5 May


European data is weaker again

Gold dipped below $1,900

Markets await Fed’s meeting


U.S. Dollar

The dollar hit a five-year high yesterday as market participants await the Federal Reserve next week which is expected to hike rates. Meanwhile, the euro weakened on growth concerns after Russia cut off gas supplies to parts of the region.

The Fed is expected to increase rates by 50 basis points at its May 3-4 meeting and in June and July. Additionally, the greenback has also benefited from global growth concerns as Europe struggles with the fallout from Russia’s invasion of Ukraine and China enacts lockdowns in a bid to stem the spread of COVID-19.


The euro fell 0.83% to $1.0549 reaching its weakest since March 2017. The common currency has fallen 4.7% so far in April and is set for its worst monthly loss in more than seven years.

Furthermore, on Wednesday, Germany’s economy ministry cut its economic growth forecast for 2022 to 2.2% from its late January prediction of 3.6% growth this year. Also, French consumer confidence fell more than expected in April.

Japanese Yen (USDJPY)

The stronger dollar also blunted an attempted bounce for the yen, which had seen some support from safety flows and positioning for the risk of a policy shift.

The yen last traded at 128.09 per dollar, after hitting a 20-year low of 129.4 last week. Investors anticipate if the Bank of Japan will make any changes to its yield curve control policy to stem yen weakness when it concludes its two-day meeting on Thursday.

Australian Dollar (AUDUSD)

The Australian dollar touched its lowest level since February but caught some wind after Australian consumer prices surged at their fastest annual pace in two decades, spurring speculation that interest rates could be lifted from record lows as soon as next week. The Aussie was up 0.08% at $0.7131.


U. S. Indices

U.S. stocks rebounded on Wednesday as a strong earnings report from Microsoft late Tuesday helped stop the rout in technology stocks.

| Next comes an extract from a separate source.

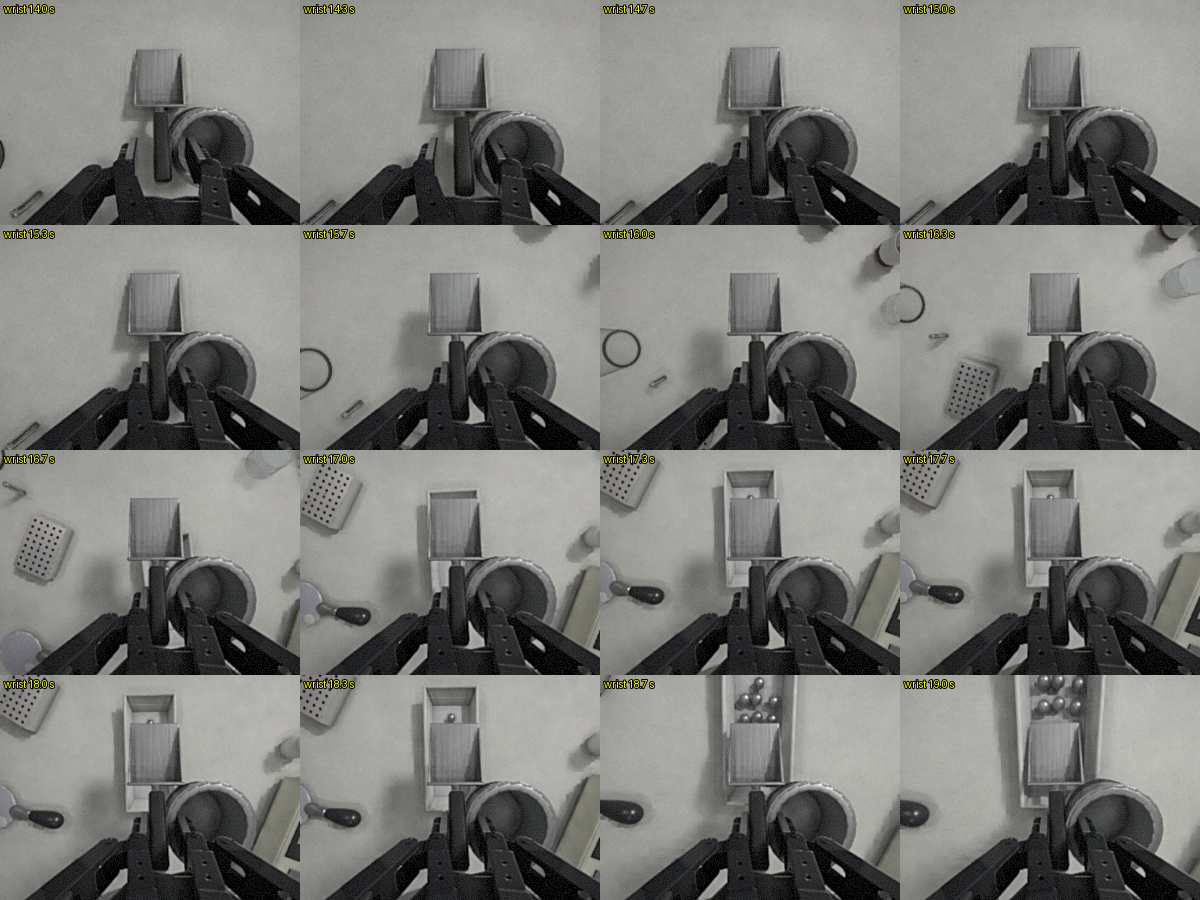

The Dow Jones Industrial Average rose 0.6%, while the S&P 500 was up 0.7% and the NASDAQ Composite was up 0.7%.

Tech stocks tumbled 4% on Tuesday as fears of a global economic slowdown gripped the market, dragging the Nasdaq to its lowest level since 2020.

Asian Indices

Asia Pacific stocks were mostly up during the early trades as China pledged further economic support. Hong Kong’s Hang Seng Index gained 0.51% while China’s Shanghai Composite was up 0.49%.

Chinese stocks traded in the U.S. also rose to their highest level since early April 2022, after China’s State Council pledged at its latest meeting to stabilize employment.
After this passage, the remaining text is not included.